“Take him away! I don’t want the bear! I have done my best with your sword.”

“Good!” laughed the boy. “Good-bye, Bruin; run away,” and he freed the great creature, sending him lumbering off into the woods again.

Then, turning to the trembling Nibelung, he again asked for the sword, and Mime handed it to him. The young Volsung took it into his hands quickly, scorn on his handsome face and anger in his eyes. He was dressed in a wild forest costume of wolf-skins, and his yellow hair curled over his shoulders. He, indeed, made a great contrast to Mime, and one could not wonder that they did not get on well together.

“What a toy!” he cried out. “Do you call this a sword?” and, striking it on the anvil, he broke the blade into a hundred slivers, and then burst into a rage with the smith, who had pretended to give him a sword fit for battle, and had shaped him so foolish a switch, as he called it. And finally, thoroughly out of breath, he flung himself upon the stone couch at one side, and not all Mime’s coaxings could appease his anger. He finally confessed that he did not know why he ever returned to the cave, because, he said frankly, he could not help detesting the Dwarf, and was much happier when away from him. And then he broke into a passionate description of the wood-life he loved so well; the mating of the birds in the spring-time, and the way they loved and helped each other; the care that the mother deer lavished upon her little ones; the tenderness among all the forest creatures that seemed so beautiful and mysterious to him.

“I learned watching them,” said Siegfried, almost sorrowfully, “what love must be. Mime, where is she whom I may call mother?”

“Nonsense!” said Mime, and tried to draw Siegfried’s mind away from the dangerous topic; for he had never told him anything about his parents, always calling him his own son. And he feared the boy’s anger if he should ever know that he had been deceived.

But, thoroughly aroused, the young Volsung fiercely demanded the names of his father and mother, declaring that he was far too unlike Mime to be his son. At last the Nibelung confessed the truth, and told him the story of his mother’s death, and of how she had left her child in his care. And, when the boy asked for proof, he slowly crept away, to return with the broken sword Nothung, the mending of which was so hard a riddle even to his sly brain.

Wildly excited, Siegfried commanded him to work at it anew and do his best to weld the pieces; and, with a shout of delight and hope, he went merrily away into the woods, leaving Mime in saddest, deepest perplexity.

Despairing, he murmured at the hopelessness of the task, which his rather unruly young charge had set him, and was sitting, a picture of discouragement and misery, when from the dark woods came a stranger clad as a wanderer, and bearing a great spear.

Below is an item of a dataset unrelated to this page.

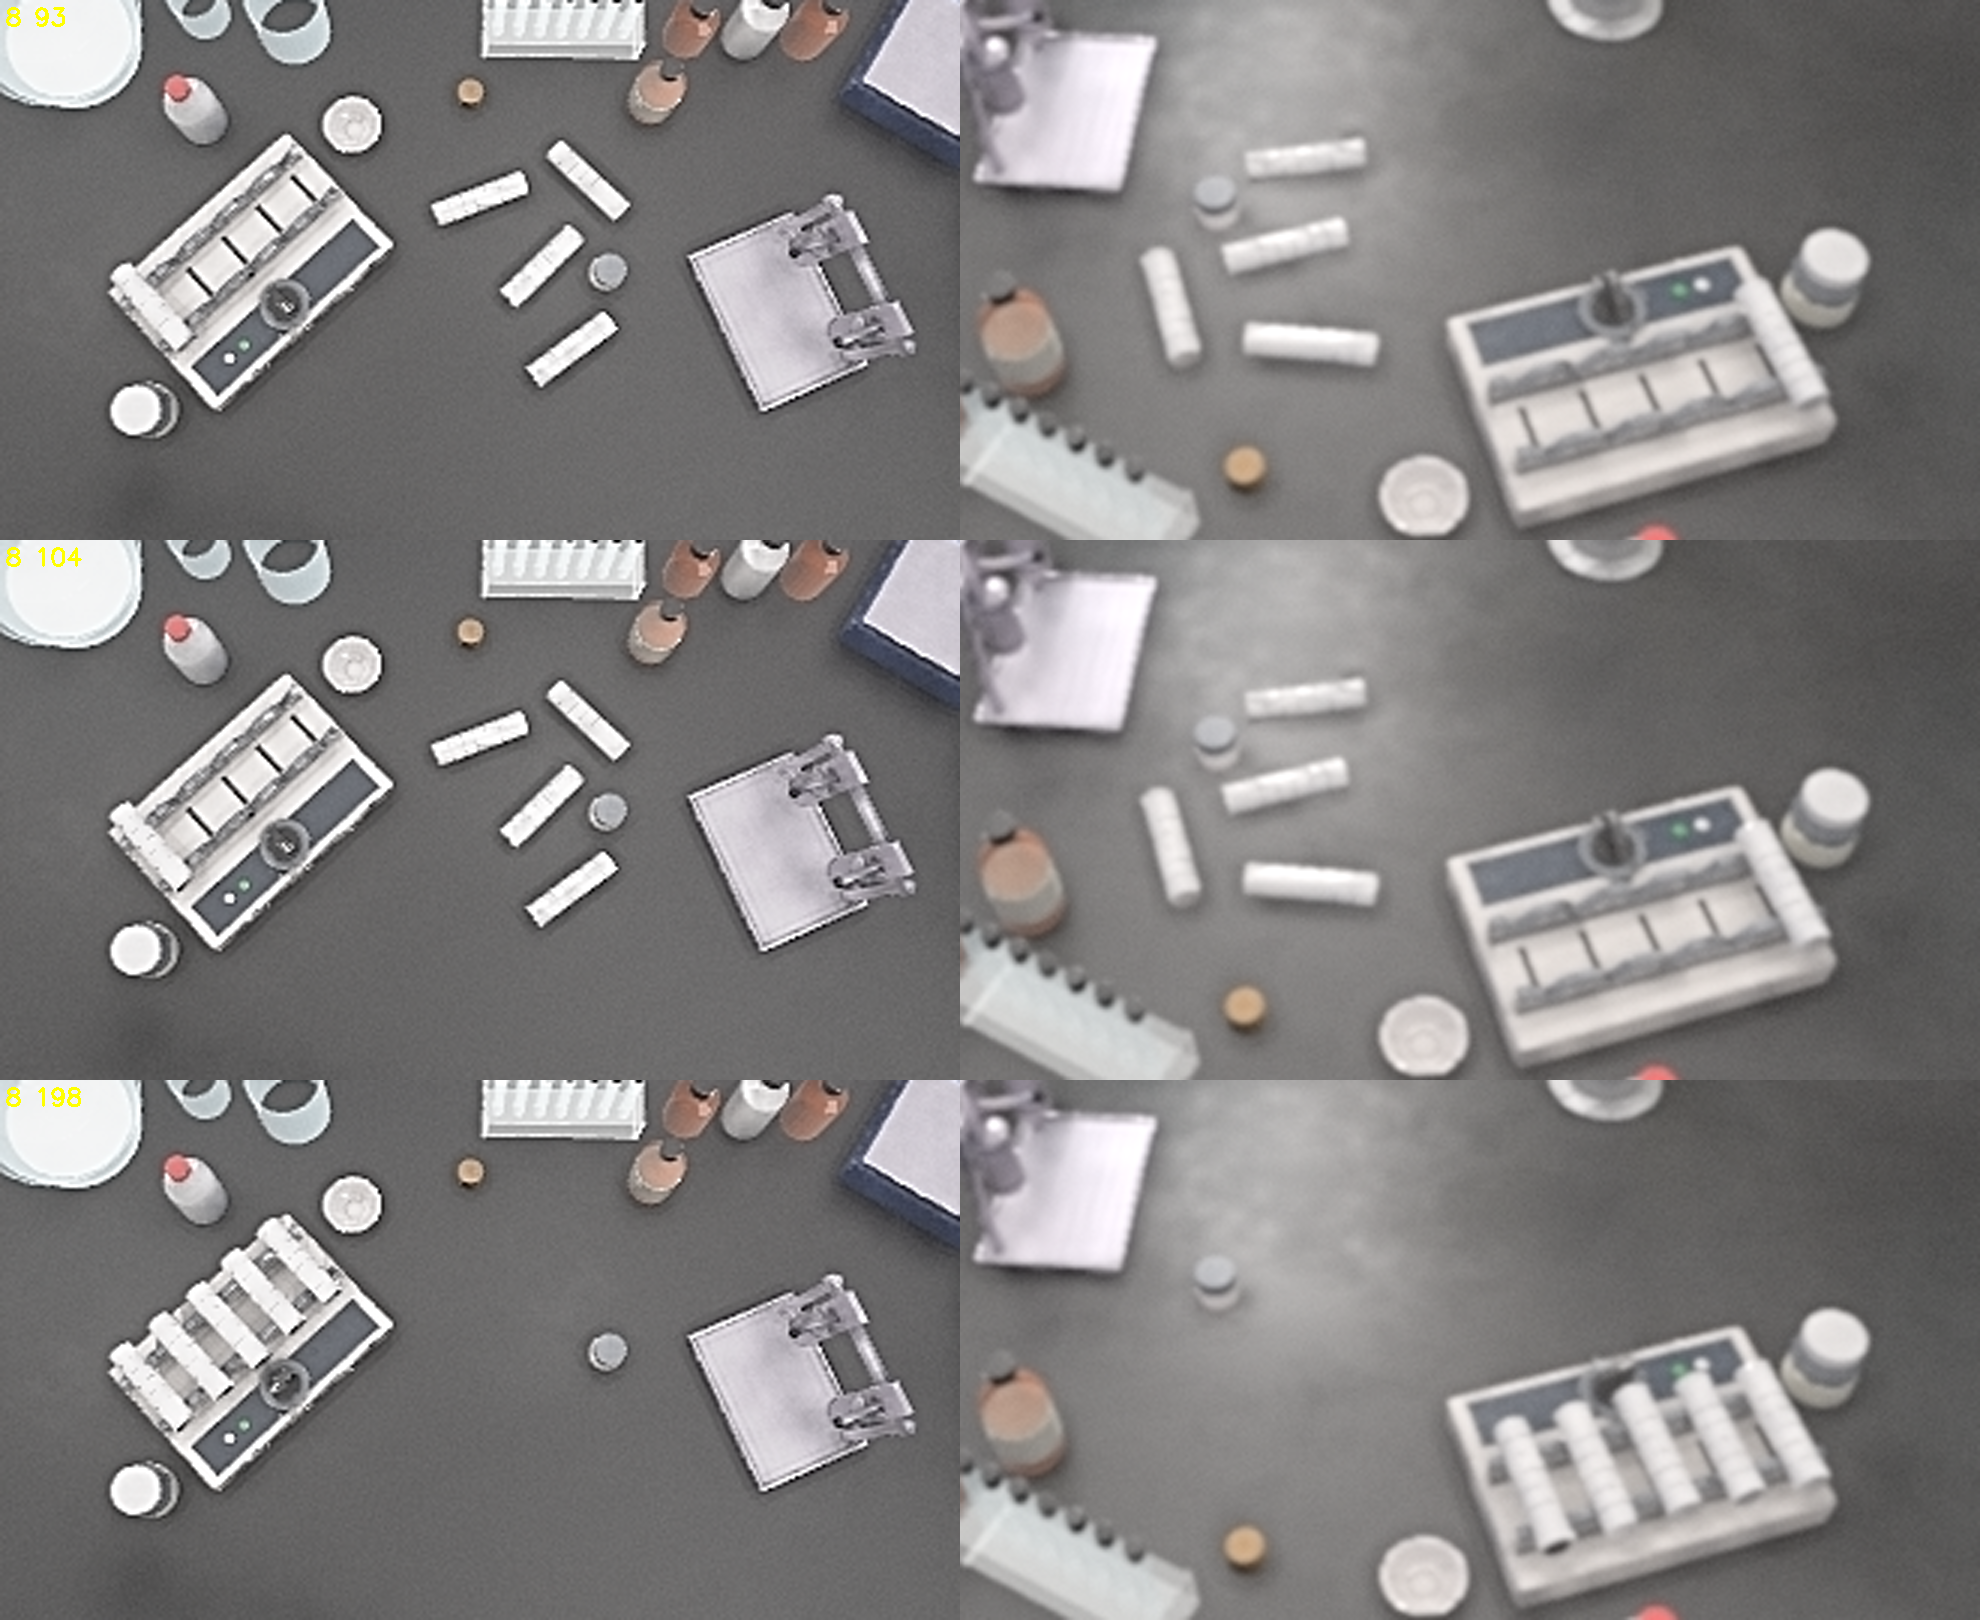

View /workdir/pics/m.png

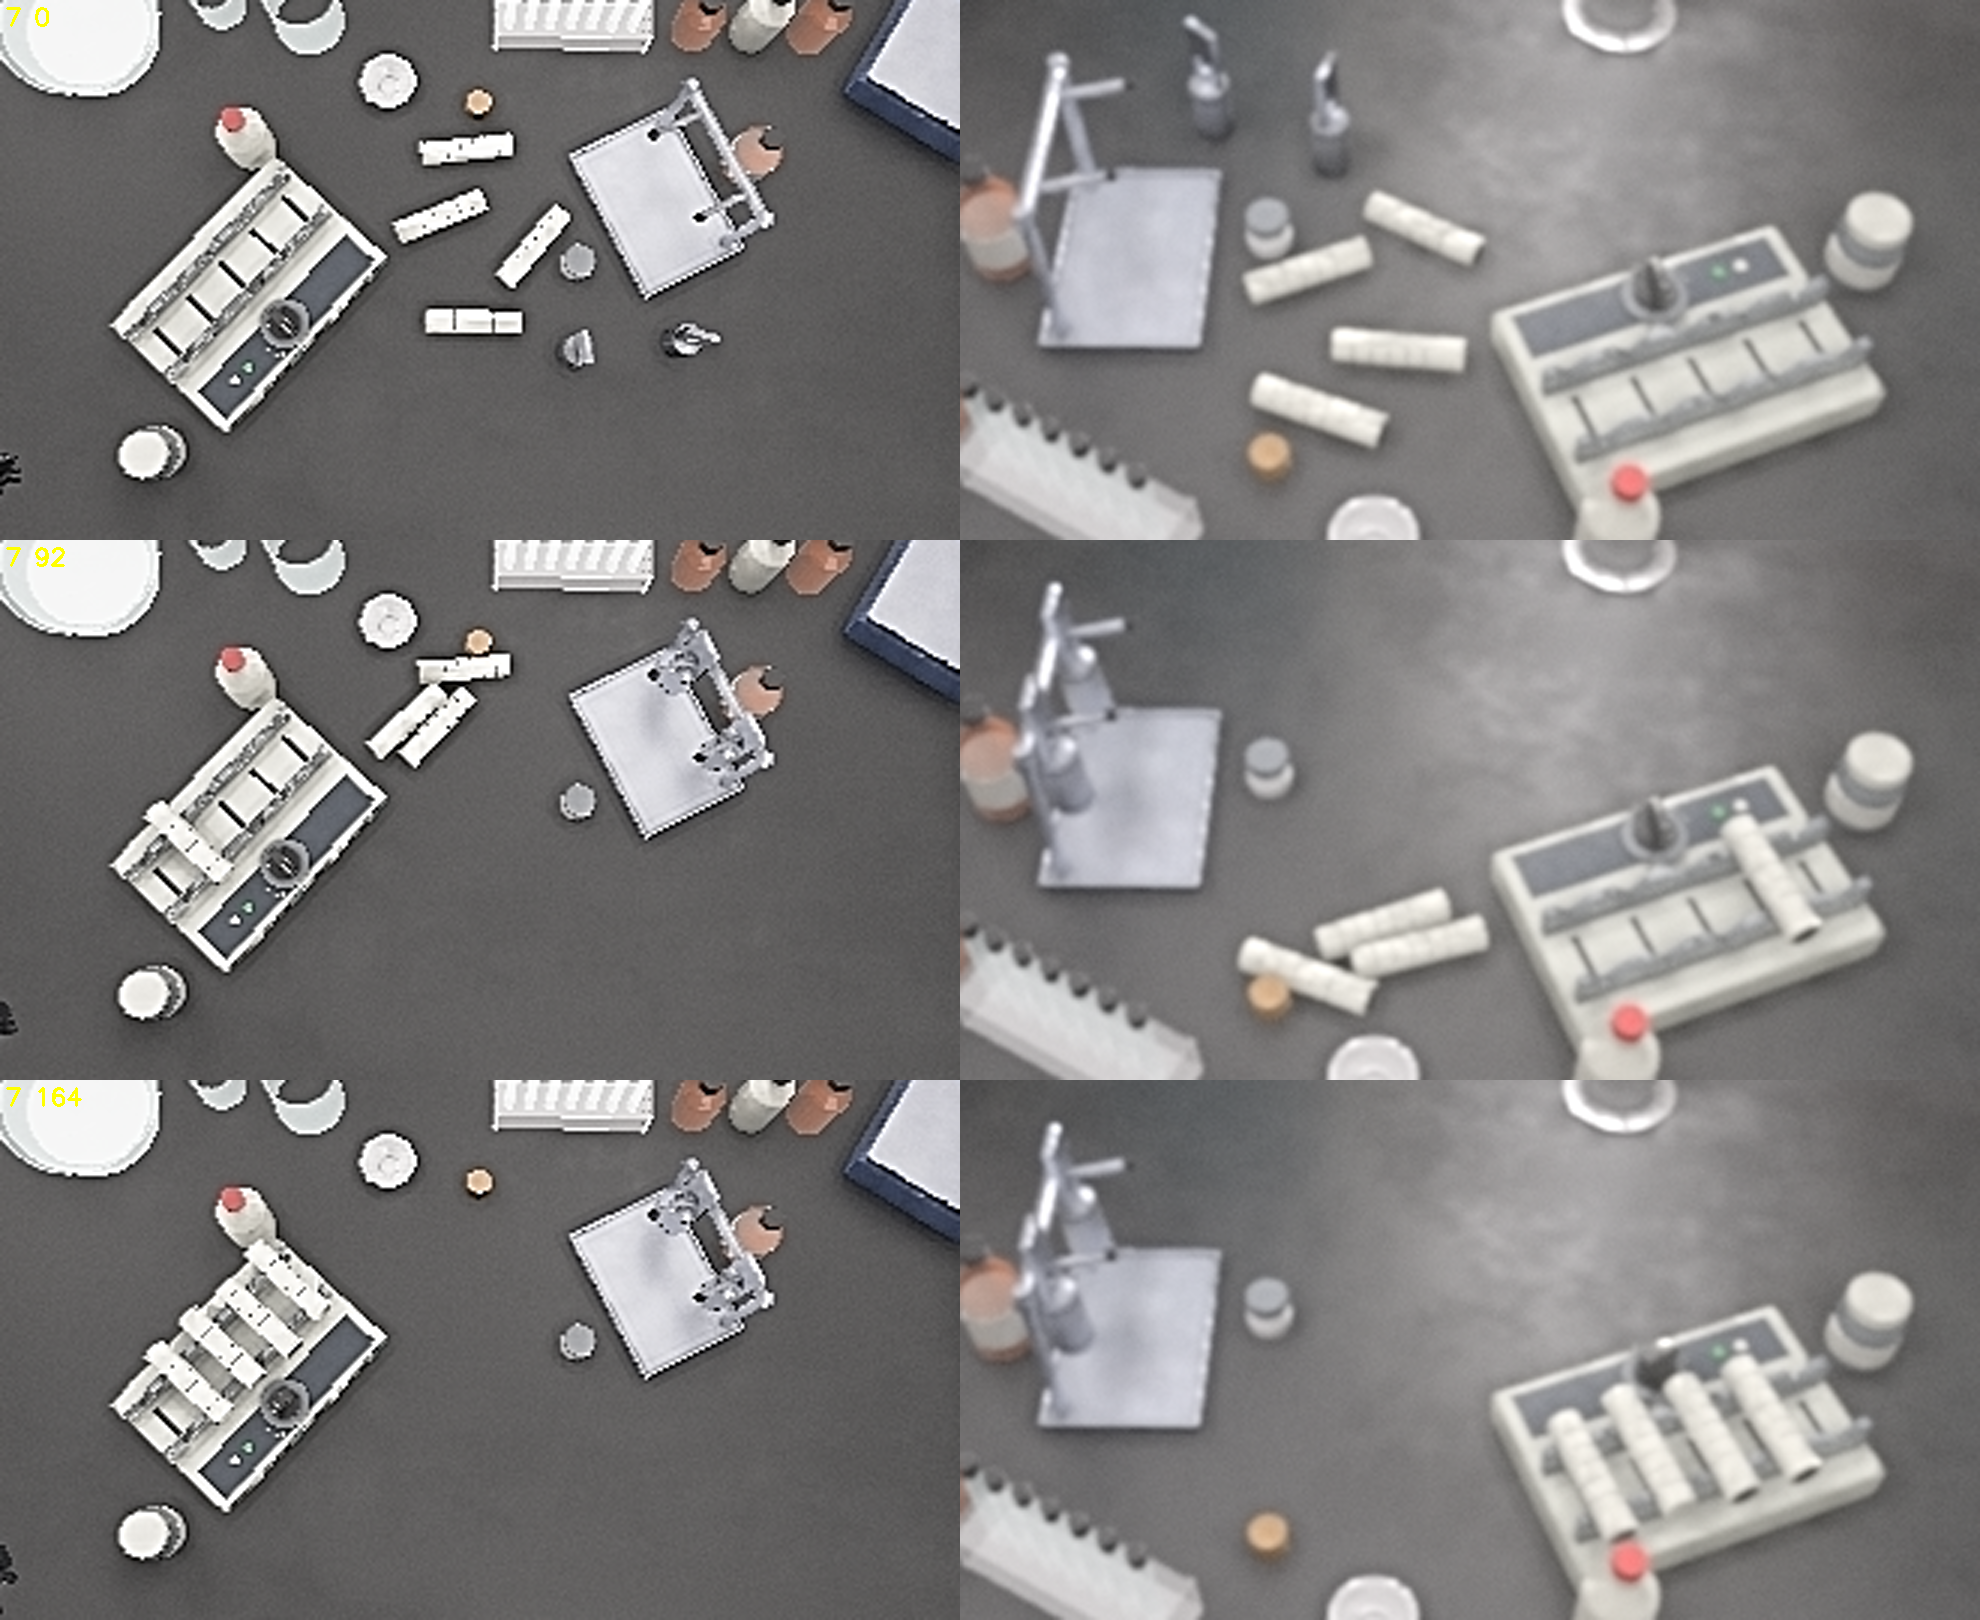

He advanced to the door of the cave and asked in slow, grave tones for rest and shelter. Mime was at first frightened, then angry, and finally refused to harbor the strange guest, until the Wanderer made the following proposal: Mime was to ask him three questions, and if they were not correctly answered the host should have the privilege of cutting off his guest’s head. To this Mime consented, and, after a little thought, thus chose his first question:

“Tell me what is the race down in the earth’s depths?”